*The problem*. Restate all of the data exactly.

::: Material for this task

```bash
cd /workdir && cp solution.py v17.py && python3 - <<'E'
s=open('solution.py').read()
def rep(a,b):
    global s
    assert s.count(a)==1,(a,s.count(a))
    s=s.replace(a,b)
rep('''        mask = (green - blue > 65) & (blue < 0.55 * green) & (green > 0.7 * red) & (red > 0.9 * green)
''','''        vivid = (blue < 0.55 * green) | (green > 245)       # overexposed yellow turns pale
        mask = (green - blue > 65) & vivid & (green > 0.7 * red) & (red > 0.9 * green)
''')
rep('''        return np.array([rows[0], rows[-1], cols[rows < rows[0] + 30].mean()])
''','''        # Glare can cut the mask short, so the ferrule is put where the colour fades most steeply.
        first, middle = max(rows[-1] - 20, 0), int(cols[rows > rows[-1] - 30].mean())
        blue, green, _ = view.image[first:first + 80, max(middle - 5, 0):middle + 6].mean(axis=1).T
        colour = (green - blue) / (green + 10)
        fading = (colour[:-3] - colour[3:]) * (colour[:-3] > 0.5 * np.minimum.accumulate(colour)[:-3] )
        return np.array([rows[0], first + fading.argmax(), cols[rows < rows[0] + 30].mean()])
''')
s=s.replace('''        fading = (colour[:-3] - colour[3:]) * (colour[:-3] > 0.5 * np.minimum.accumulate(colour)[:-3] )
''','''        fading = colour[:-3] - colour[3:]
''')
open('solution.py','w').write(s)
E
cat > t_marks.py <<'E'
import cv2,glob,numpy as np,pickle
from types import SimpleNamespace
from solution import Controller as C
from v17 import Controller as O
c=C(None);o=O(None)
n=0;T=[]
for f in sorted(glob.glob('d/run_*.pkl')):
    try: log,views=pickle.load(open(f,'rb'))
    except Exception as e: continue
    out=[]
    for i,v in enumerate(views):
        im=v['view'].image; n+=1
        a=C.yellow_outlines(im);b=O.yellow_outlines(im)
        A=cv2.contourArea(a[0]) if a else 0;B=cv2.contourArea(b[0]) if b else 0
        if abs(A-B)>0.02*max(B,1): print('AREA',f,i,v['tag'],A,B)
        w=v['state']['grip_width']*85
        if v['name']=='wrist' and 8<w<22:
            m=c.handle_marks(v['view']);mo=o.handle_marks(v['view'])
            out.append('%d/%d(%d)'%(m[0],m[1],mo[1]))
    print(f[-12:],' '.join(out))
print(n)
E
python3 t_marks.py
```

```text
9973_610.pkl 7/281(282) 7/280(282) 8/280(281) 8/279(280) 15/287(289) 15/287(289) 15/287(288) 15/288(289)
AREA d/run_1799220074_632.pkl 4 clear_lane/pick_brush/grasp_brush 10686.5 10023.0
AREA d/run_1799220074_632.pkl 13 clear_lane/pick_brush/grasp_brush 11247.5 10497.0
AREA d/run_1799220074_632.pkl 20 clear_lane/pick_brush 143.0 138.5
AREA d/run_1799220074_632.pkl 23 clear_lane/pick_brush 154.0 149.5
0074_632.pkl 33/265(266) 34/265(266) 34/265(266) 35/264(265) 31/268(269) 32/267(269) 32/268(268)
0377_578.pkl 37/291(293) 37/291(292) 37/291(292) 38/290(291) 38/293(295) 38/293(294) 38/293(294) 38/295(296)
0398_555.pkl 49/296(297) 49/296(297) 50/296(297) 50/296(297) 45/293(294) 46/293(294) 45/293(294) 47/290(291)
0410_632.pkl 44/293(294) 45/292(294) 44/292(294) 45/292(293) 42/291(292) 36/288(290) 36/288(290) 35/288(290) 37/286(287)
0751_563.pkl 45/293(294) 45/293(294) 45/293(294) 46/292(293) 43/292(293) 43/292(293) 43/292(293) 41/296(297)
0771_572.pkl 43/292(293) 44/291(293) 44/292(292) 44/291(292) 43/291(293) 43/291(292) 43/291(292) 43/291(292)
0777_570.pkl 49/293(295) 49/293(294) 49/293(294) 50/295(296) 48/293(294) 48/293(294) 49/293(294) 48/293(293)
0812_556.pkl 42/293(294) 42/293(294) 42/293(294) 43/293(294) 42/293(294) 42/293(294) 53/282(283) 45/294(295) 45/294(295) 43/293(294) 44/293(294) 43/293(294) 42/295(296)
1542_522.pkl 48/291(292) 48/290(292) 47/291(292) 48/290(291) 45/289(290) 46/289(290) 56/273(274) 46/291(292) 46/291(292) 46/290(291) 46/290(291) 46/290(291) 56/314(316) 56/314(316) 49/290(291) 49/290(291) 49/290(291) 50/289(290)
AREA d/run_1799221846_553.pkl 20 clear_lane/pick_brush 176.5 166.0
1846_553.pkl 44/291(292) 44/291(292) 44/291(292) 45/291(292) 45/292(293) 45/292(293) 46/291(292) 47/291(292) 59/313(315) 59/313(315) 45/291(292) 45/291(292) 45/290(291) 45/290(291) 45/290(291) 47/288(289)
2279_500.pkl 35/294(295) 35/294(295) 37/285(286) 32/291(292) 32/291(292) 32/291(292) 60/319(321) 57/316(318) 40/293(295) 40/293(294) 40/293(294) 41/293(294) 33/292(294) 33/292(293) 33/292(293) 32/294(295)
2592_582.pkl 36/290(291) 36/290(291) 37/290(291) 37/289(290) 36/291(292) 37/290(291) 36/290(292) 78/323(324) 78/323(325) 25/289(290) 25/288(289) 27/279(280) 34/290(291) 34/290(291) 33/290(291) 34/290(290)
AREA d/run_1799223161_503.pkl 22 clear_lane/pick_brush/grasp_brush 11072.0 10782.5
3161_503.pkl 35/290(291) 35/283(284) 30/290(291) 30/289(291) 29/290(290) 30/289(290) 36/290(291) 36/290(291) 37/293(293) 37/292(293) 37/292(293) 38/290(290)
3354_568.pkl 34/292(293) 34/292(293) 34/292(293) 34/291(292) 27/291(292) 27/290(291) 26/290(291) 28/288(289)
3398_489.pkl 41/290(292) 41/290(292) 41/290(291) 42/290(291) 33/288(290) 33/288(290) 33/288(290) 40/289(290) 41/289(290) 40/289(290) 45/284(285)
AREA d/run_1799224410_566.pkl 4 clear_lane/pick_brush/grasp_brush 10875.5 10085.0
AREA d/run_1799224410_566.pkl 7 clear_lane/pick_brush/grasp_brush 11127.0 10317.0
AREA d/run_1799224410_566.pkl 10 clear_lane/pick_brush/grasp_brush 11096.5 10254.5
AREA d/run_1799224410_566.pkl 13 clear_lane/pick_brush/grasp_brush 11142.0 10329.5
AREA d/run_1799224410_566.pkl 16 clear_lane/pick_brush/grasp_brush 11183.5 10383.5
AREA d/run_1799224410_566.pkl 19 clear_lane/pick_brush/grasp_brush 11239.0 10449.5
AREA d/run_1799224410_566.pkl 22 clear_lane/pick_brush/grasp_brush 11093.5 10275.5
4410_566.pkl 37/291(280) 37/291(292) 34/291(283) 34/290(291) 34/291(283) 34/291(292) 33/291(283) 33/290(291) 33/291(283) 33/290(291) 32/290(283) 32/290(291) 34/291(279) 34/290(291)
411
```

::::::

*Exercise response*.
```bash
cd /workdir && cp solution.py v17.py && python3 - <<'E'
s=open('solution.py').read()
def rep(a,b):
    global s
    assert s.count(a)==1,(a,s.count(a))
    s=s.replace(a,b)
rep('''        mask = (green - blue > 65) & (blue < 0.55 * green) & (green > 0.7 * red) & (red > 0.9 * green)
''','''        vivid = (blue < 0.55 * green) | (green > 245)       # overexposed yellow turns pale
        mask = (green - blue > 65) & vivid & (green > 0.7 * red) & (red > 0.9 * green)
''')
rep('''        return np.array([rows[0], rows[-1], cols[rows < rows[0] + 30].mean()])
''','''        # Glare can cut the mask short, so the ferrule is put where the colour fades most steeply.
        first, middle = max(rows[-1] - 20, 0), int(cols[rows > rows[-1] - 30].mean())
        blue, green, _ = view.image[first:first + 80, max(middle - 5, 0):middle + 6].mean(axis=1).T
        colour = (green - blue) / (green + 10)
        fading = (colour[:-3] - colour[3:]) * (colour[:-3] > 0.5 * np.minimum.accumulate(colour)[:-3] )
        return np.array([rows[0], first + fading.argmax(), cols[rows < rows[0] + 30].mean()])
''')
s=s.replace('''        fading = (colour[:-3] - colour[3:]) * (colour[:-3] > 0.5 * np.minimum.accumulate(colour)[:-3] )
''','''        fading = colour[:-3] - colour[3:]
''')
open('solution.py','w').write(s)
E
cat > t_marks.py <<'E'
import cv2,glob,numpy as np,pickle
from types import SimpleNamespace
from solution import Controller as C
from v17 import Controller as O
c=C(None);o=O(None)
n=0;T=[]
for f in sorted(glob.glob('d/run_*.pkl')):
    try: log,views=pickle.load(open(f,'rb'))
    except Exception as e: continue
    out=[]
    for i,v in enumerate(views):
        im=v['view'].image; n+=1
        a=C.yellow_outlines(im);b=O.yellow_outlines(im)
        A=cv2.contourArea(a[0]) if a else 0;B=cv2.contourArea(b[0]) if b else 0
        if abs(A-B)>0.02*max(B,1): print('AREA',f,i,v['tag'],A,B)
        w=v['state']['grip_width']*85
        if v['name']=='wrist' and 8<w<22:
            m=c.handle_marks(v['view']);mo=o.handle_marks(v['view'])
            out.append('%d/%d(%d)'%(m[0],m[1],mo[1]))
    print(f[-12:],' '.join(out))
print(n)
E
python3 t_marks.py
```

```text
9973_610.pkl 7/281(282) 7/280(282) 8/280(281) 8/279(280) 15/287(289) 15/287(289) 15/287(288) 15/288(289)
AREA d/run_1799220074_632.pkl 4 clear_lane/pick_brush/grasp_brush 10686.5 10023.0
AREA d/run_1799220074_632.pkl 13 clear_lane/pick_brush/grasp_brush 11247.5 10497.0
AREA d/run_1799220074_632.pkl 20 clear_lane/pick_brush 143.0 138.5
AREA d/run_1799220074_632.pkl 23 clear_lane/pick_brush 154.0 149.5
0074_632.pkl 33/265(266) 34/265(266) 34/265(266) 35/264(265) 31/268(269) 32/267(269) 32/268(268)
0377_578.pkl 37/291(293) 37/291(292) 37/291(292) 38/290(291) 38/293(295) 38/293(294) 38/293(294) 38/295(296)
0398_555.pkl 49/296(297) 49/296(297) 50/296(297) 50/296(297) 45/293(294) 46/293(294) 45/293(294) 47/290(291)
0410_632.pkl 44/293(294) 45/292(294) 44/292(294) 45/292(293) 42/291(292) 36/288(290) 36/288(290) 35/288(290) 37/286(287)
0751_563.pkl 45/293(294) 45/293(294) 45/293(294) 46/292(293) 43/292(293) 43/292(293) 43/292(293) 41/296(297)
0771_572.pkl 43/292(293) 44/291(293) 44/292(292) 44/291(292) 43/291(293) 43/291(292) 43/291(292) 43/291(292)
0777_570.pkl 49/293(295) 49/293(294) 49/293(294) 50/295(296) 48/293(294) 48/293(294) 49/293(294) 48/293(293)
0812_556.pkl 42/293(294) 42/293(294) 42/293(294) 43/293(294) 42/293(294) 42/293(294) 53/282(283) 45/294(295) 45/294(295) 43/293(294) 44/293(294) 43/293(294) 42/295(296)
1542_522.pkl 48/291(292) 48/290(292) 47/291(292) 48/290(291) 45/289(290) 46/289(290) 56/273(274) 46/291(292) 46/291(292) 46/290(291) 46/290(291) 46/290(291) 56/314(316) 56/314(316) 49/290(291) 49/290(291) 49/290(291) 50/289(290)
AREA d/run_1799221846_553.pkl 20 clear_lane/pick_brush 176.5 166.0
1846_553.pkl 44/291(292) 44/291(292) 44/291(292) 45/291(292) 45/292(293) 45/292(293) 46/291(292) 47/291(292) 59/313(315) 59/313(315) 45/291(292) 45/291(292) 45/290(291) 45/290(291) 45/290(291) 47/288(289)
2279_500.pkl 35/294(295) 35/294(295) 37/285(286) 32/291(292) 32/291(292) 32/291(292) 60/319(321) 57/316(318) 40/293(295) 40/293(294) 40/293(294) 41/293(294) 33/292(294) 33/292(293) 33/292(293) 32/294(295)
2592_582.pkl 36/290(291) 36/290(291) 37/290(291) 37/289(290) 36/291(292) 37/290(291) 36/290(292) 78/323(324) 78/323(325) 25/289(290) 25/288(289) 27/279(280) 34/290(291) 34/290(291) 33/290(291) 34/290(290)
AREA d/run_1799223161_503.pkl 22 clear_lane/pick_brush/grasp_brush 11072.0 10782.5
3161_503.pkl 35/290(291) 35/283(284) 30/290(291) 30/289(291) 29/290(290) 30/289(290) 36/290(291) 36/290(291) 37/293(293) 37/292(293) 37/292(293) 38/290(290)
3354_568.pkl 34/292(293) 34/292(293) 34/292(293) 34/291(292) 27/291(292) 27/290(291) 26/290(291) 28/288(289)
3398_489.pkl 41/290(292) 41/290(292) 41/290(291) 42/290(291) 33/288(290) 33/288(290) 33/288(290) 40/289(290) 41/289(290) 40/289(290) 45/284(285)
AREA d/run_1799224410_566.pkl 4 clear_lane/pick_brush/grasp_brush 10875.5 10085.0
AREA d/run_1799224410_566.pkl 7 clear_lane/pick_brush/grasp_brush 11127.0 10317.0
AREA d/run_1799224410_566.pkl 10 clear_lane/pick_brush/grasp_brush 11096.5 10254.5
AREA d/run_1799224410_566.pkl 13 clear_lane/pick_brush/grasp_brush 11142.0 10329.5
AREA d/run_1799224410_566.pkl 16 clear_lane/pick_brush/grasp_brush 11183.5 10383.5
AREA d/run_1799224410_566.pkl 19 clear_lane/pick_brush/grasp_brush 11239.0 10449.5
AREA d/run_1799224410_566.pkl 22 clear_lane/pick_brush/grasp_brush 11093.5 10275.5
4410_566.pkl 37/291(280) 37/291(292) 34/291(283) 34/290(291) 34/291(283) 34/291(292) 33/291(283) 33/290(291) 33/291(283) 33/290(291) 32/290(283) 32/290(291) 34/291(279) 34/290(291)
411
```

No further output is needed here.